Primo abrió los ojos en dos tiempos. Primero poco a poco y luego rápidamente. Miró a un lado y a otro. No sabía dónde estaba. Hizo un intento de incorporarse, su nariz seguía el aroma de calabaza y cebolla cocidas que le había hecho recuperar los sentidos. Pero tuvo que volver a tumbarse enseguida. La habitación le daba vueltas. Tumbado, miraba el techo de madera y se preguntaba dónde podría estar.

Del otro lado de la habitación oyó que alguien canturreaba una canción —fue incapaz de identificarla— e inmediatamente calló. Una voz que conocía bien le preguntó riendo:

—Veo que ha sobrevivido al bosque de los Queirons. Eso quiere decir que está capacitado para hacer grandes cosas, ¿no es verdad, amigo mío? —El volumen de su voz era cada vez más alto porque se acercaba a la cama de Primo—. No es necesario que me conteste, ya tendremos tiempo de hablar. ¡He oído que se movía y he pensado que ya se había despertado, amigo constructor!

Y una sonrisa rodeada de pelo y barba blanca, la de Tafaig, apareció ante Primo.
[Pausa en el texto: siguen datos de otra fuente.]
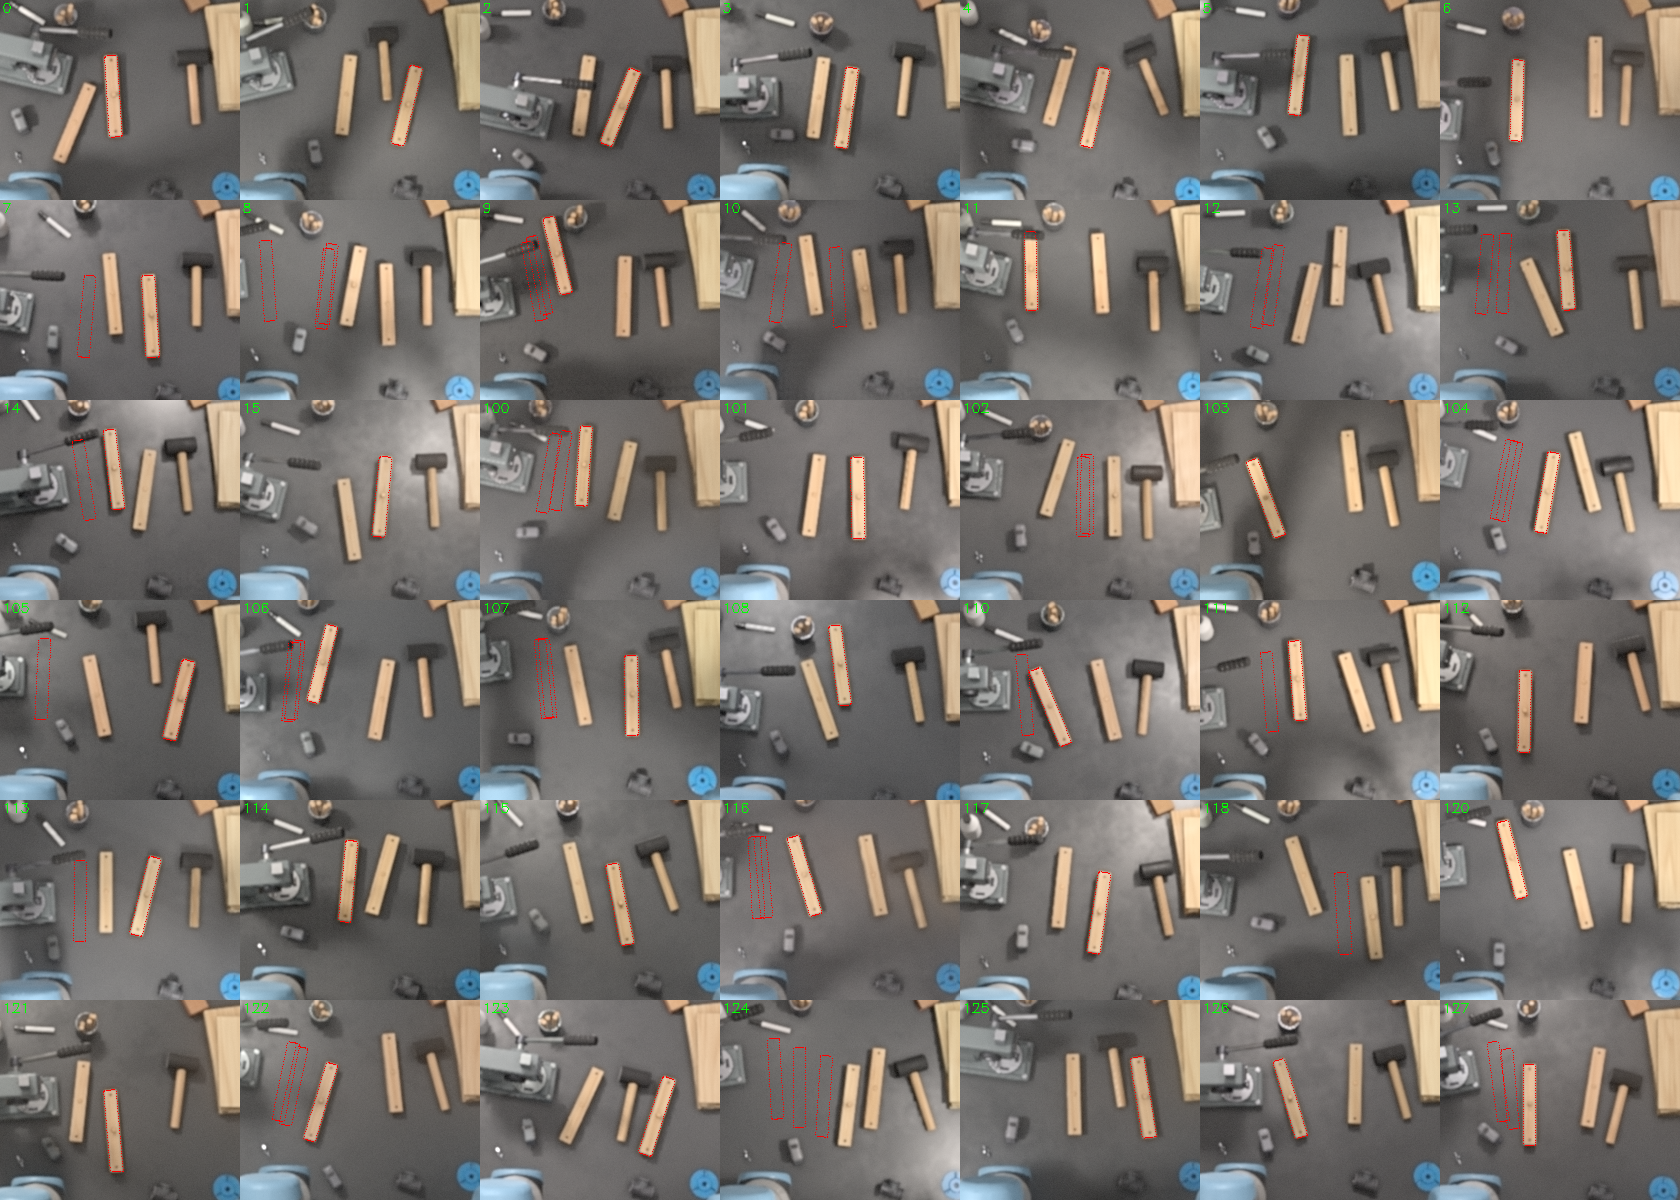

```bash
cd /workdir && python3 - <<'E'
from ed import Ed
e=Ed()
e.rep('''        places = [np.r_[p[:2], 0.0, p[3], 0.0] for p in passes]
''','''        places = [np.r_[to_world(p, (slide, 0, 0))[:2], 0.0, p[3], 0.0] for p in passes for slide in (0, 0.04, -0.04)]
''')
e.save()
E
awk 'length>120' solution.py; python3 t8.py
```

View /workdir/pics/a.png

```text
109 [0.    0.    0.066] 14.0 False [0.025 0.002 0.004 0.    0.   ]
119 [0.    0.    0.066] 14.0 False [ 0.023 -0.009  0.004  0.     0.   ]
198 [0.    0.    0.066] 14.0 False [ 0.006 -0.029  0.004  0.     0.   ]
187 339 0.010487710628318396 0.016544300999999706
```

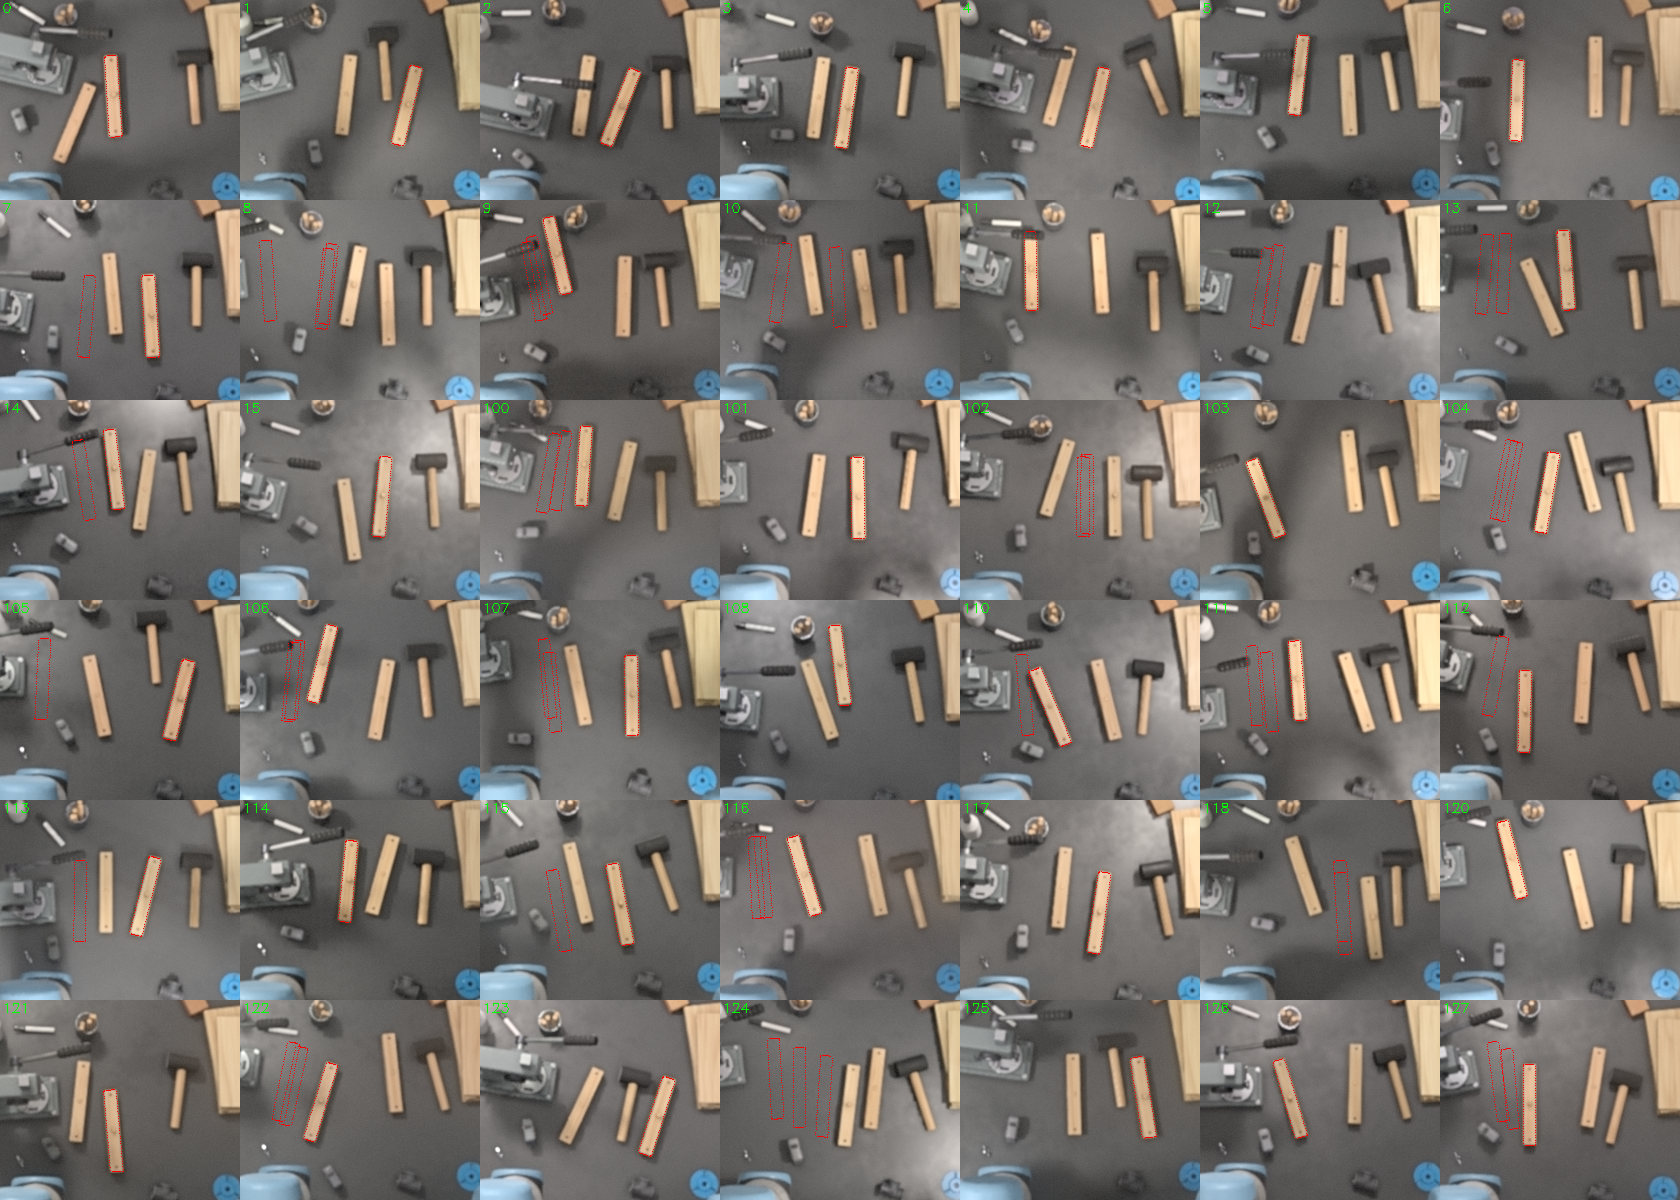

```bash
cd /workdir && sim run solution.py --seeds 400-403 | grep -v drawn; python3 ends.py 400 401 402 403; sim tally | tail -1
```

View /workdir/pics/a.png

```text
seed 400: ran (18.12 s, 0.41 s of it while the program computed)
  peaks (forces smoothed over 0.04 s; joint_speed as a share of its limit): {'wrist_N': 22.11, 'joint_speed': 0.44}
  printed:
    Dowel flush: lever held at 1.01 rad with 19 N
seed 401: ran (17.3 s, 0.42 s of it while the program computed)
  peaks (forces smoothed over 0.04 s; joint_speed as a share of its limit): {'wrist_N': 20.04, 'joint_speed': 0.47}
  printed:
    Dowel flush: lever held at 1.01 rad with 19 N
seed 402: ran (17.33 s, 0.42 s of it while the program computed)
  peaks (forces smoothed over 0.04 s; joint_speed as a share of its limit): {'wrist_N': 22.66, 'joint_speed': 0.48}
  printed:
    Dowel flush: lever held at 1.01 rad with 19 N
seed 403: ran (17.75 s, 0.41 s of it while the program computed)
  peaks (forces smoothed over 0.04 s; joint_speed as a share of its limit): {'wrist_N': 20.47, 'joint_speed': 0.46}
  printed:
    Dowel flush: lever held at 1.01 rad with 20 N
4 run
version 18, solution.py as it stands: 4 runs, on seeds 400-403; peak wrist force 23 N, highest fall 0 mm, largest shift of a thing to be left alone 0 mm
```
Estaba sano y salvo en casa del brujo. Hizo un gesto como si quisiese levantarse. Una mano arrugada pero firme se lo impidió.

—No, no… ni pensarlo. Tiene que descansar. Ha perdido mucha sangre, tiene que recuperarse de las heridas y su cuerpo tiene que expulsar todo el veneno que le inyectó la serpica, esa especie de anguila que ha encontrado en la cueva de Esvedrá. —Le acercó un cuenco de madera—. Beba este jarabe, que lo ayudará.
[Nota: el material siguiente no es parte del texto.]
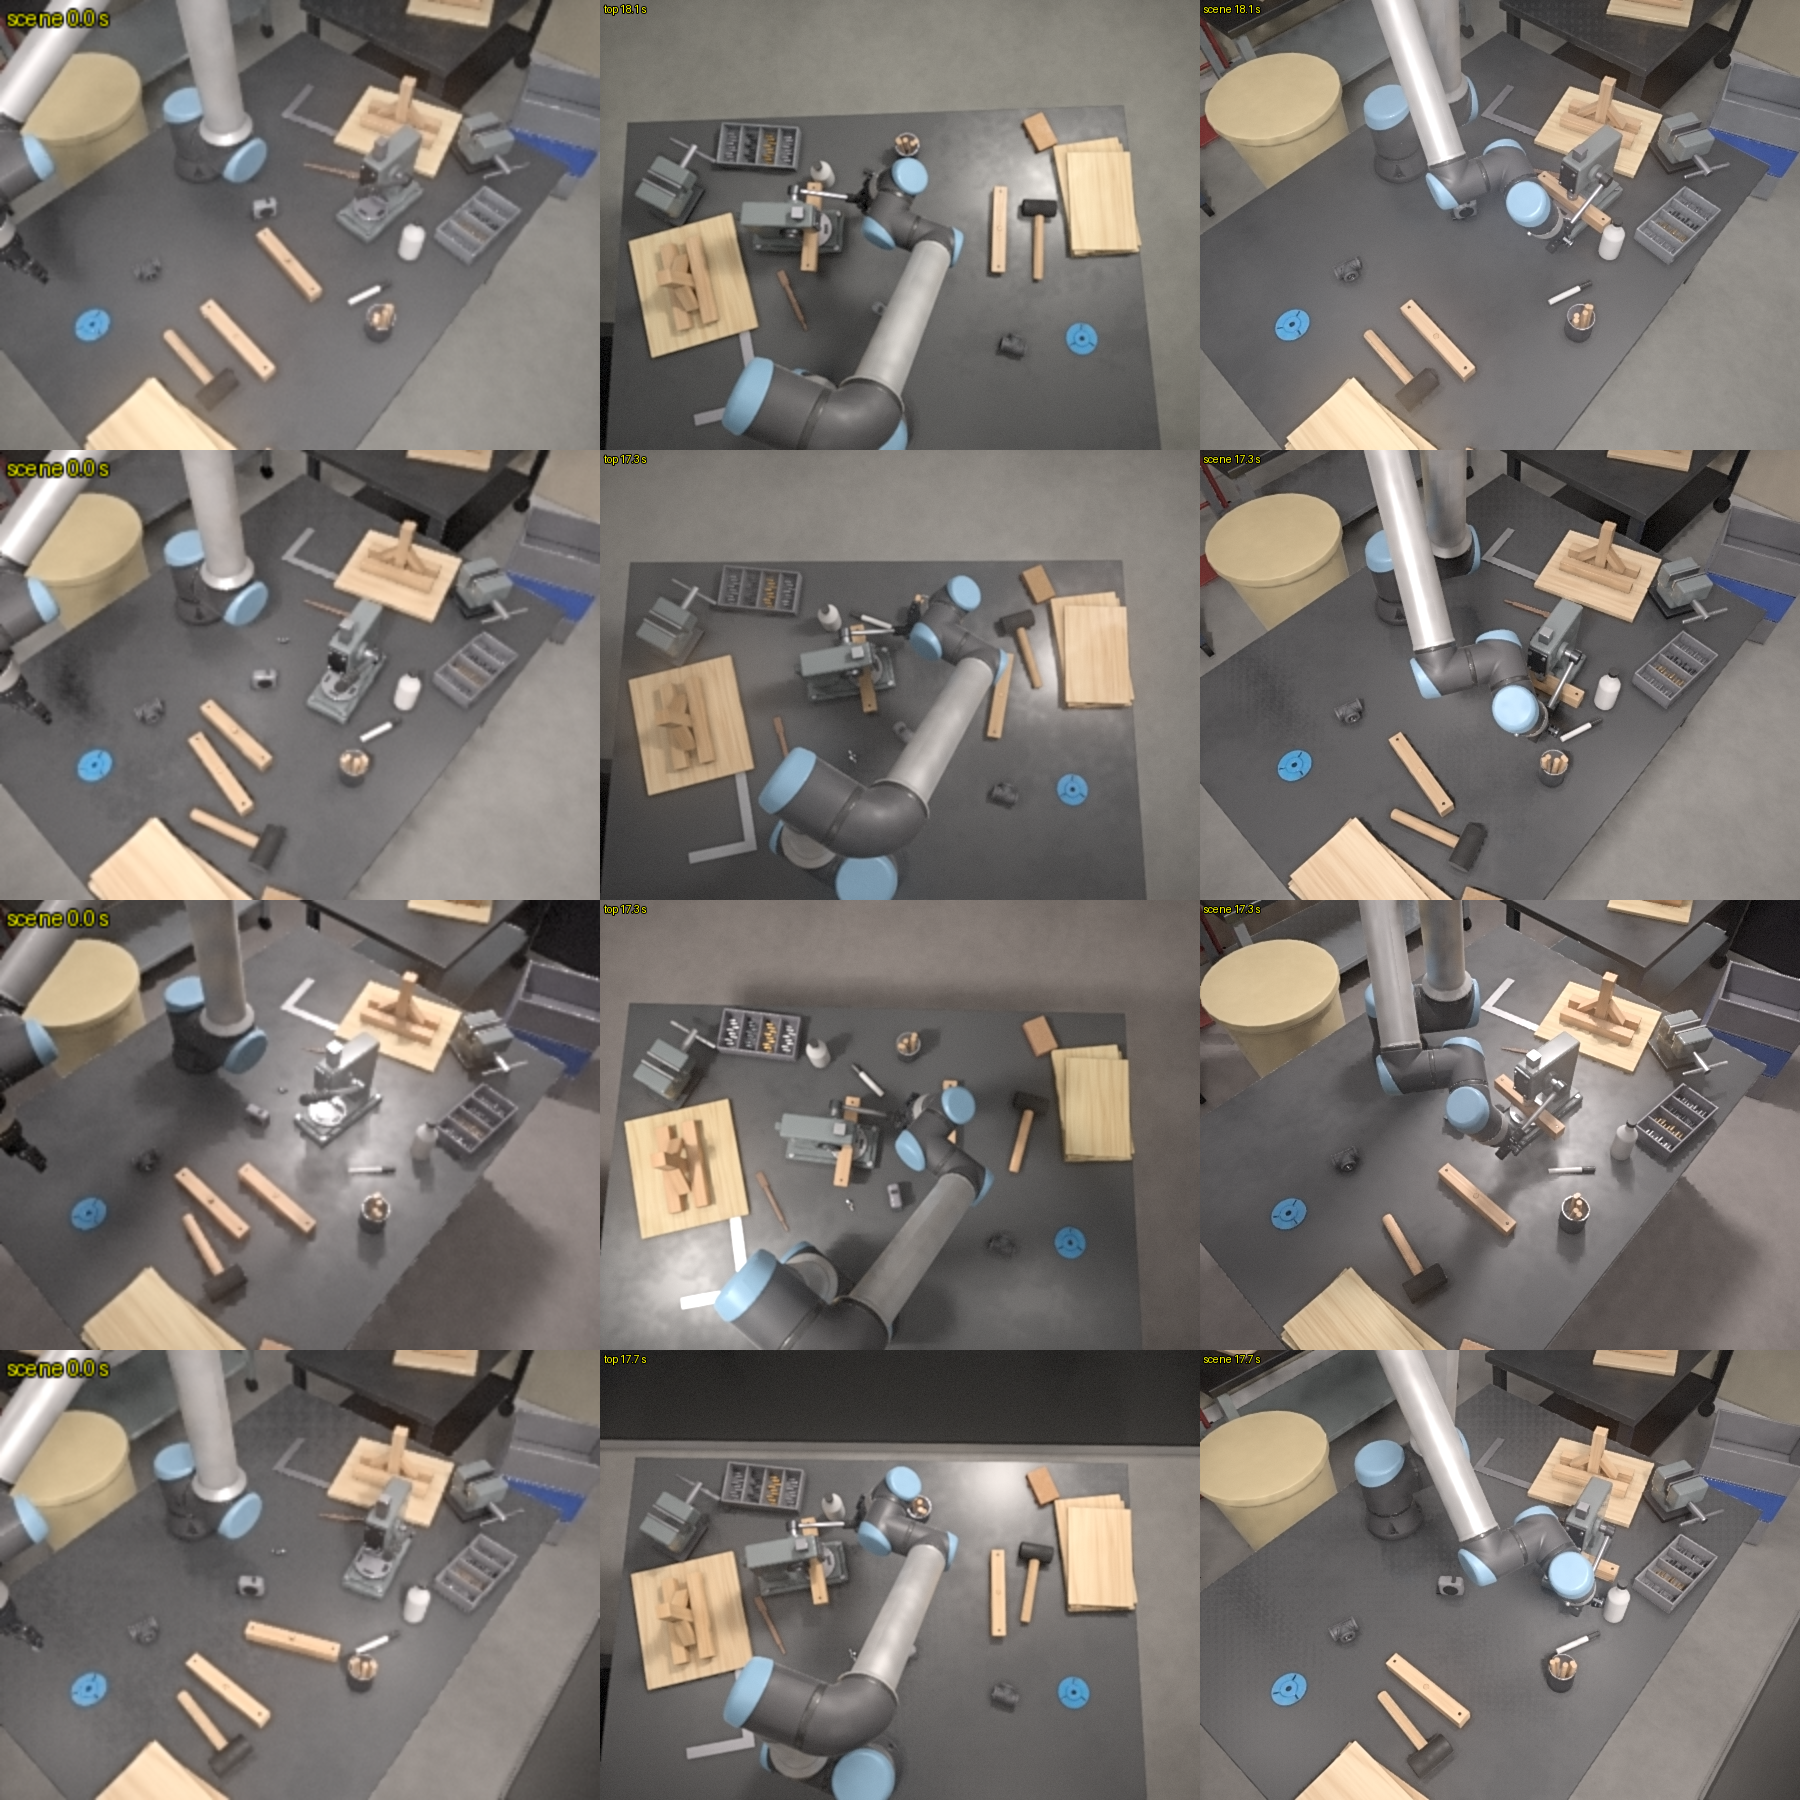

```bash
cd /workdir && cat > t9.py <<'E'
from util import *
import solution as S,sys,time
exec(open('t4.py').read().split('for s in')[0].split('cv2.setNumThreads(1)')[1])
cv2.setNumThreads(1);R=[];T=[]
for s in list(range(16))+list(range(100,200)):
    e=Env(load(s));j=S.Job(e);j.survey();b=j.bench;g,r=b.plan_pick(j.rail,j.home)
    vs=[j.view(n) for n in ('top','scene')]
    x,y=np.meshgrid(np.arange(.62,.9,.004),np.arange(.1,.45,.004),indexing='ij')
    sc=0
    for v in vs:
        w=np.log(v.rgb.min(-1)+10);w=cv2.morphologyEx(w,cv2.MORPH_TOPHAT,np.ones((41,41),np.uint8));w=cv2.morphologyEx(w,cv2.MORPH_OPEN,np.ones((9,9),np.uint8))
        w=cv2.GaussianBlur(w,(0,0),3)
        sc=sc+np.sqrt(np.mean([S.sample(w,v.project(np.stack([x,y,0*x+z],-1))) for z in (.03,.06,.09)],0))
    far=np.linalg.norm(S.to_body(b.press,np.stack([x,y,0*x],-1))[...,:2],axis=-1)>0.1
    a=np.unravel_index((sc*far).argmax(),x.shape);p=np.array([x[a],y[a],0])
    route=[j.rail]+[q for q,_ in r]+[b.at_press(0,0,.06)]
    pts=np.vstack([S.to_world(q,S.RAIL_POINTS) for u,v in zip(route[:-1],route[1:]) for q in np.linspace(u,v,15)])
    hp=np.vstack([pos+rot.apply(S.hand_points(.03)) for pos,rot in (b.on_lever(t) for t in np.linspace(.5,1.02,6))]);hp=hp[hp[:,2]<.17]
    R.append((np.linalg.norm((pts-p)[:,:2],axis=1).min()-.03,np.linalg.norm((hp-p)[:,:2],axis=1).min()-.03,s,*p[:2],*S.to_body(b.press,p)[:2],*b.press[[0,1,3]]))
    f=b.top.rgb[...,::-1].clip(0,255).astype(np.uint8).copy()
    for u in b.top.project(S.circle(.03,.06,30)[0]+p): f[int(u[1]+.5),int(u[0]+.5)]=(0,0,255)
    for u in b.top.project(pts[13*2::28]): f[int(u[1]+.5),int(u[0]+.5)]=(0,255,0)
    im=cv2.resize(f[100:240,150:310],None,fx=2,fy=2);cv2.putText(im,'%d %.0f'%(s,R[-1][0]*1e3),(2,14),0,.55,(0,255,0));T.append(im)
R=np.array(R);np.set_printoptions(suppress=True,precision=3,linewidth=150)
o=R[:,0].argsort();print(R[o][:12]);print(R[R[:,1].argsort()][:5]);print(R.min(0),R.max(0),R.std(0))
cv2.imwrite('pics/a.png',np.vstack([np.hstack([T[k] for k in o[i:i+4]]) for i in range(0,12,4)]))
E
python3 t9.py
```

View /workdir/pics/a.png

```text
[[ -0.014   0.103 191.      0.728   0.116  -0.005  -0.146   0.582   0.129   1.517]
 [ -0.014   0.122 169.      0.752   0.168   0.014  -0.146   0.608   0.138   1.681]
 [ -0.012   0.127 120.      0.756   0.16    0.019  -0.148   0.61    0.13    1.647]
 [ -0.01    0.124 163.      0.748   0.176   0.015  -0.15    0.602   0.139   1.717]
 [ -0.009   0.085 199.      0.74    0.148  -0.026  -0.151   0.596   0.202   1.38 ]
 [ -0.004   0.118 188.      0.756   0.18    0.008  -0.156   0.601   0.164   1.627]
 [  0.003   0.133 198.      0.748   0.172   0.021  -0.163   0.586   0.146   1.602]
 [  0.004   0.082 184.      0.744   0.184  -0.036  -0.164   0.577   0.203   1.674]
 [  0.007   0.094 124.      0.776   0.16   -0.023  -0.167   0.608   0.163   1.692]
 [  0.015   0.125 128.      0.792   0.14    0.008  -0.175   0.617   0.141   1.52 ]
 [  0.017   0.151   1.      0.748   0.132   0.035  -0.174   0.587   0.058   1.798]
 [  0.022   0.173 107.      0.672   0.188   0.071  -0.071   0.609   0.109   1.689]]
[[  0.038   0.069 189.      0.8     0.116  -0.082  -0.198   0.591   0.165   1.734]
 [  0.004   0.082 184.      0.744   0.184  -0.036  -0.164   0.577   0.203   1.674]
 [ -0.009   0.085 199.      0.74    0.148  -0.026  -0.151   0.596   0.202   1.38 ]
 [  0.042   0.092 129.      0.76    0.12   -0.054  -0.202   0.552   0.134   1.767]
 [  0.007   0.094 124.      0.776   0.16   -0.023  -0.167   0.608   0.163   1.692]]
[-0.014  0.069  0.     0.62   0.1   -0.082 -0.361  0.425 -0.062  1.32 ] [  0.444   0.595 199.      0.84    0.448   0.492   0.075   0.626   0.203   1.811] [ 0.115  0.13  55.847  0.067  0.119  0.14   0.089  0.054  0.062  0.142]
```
—¿Cuánto llevo aquí? —preguntó Primo, gimiendo mientras con medio cuerpo incorporado sorbía ese caldo humeante que le había dado el druida.

—Hace tres días. Después de un pequeño movimiento de tierras que tuvimos, un terremoto que por suerte no hizo mucho daño, lo encontré tumbado en el suelo cerca del claro de Torga. Cuando paso por el bosque de camino a la ciudad suelo ir a recoger setas, me detengo bajo un sauce donde se hacen unas aguaturmas excelentes que me sirven para muchos de mis destilados, jarabes y otros brebajes terapéuticos.

Primo relacionó ese pequeño episodio sísmico que decía Tafaig con los ruidos y temblores que había oído en el bosque; ni rastro de los queirons.

—¿Entra y sale del bosque sin ninguna protección contra las bestias que viven allí? ¿Tiene un pacto? ¿Cómo lo hace para atravesarlo sin que le toquen un pelo ni lo ataque cualquier otra criatura? —quiso saber Primo.

—Vale la pena vivir, amar la vida, sentir que formas parte de la naturaleza, que estás en comunión con la tierra, los árboles y el aire, y que te hermanas con todos los animales que viven a tu alrededor —argumentaba Tafaig, mientras trabajaba entre ollas y cazos—. Por eso tengo una relación con todo lo que me rodea que podríamos definir como de buena vecindad: nos respetamos y nos ayudamos en lo que haga falta. No hay imposiciones ni agresiones. Hay lugar de sobra para todos en este mundo, sólo hace falta administrarlo con conocimiento.

—¿Y quiere hacerme creer que los animales que viven en ese bosque tienen «conocimiento»? —dijo Primo incrédulo mientras se tocaba la cabeza con el dedo.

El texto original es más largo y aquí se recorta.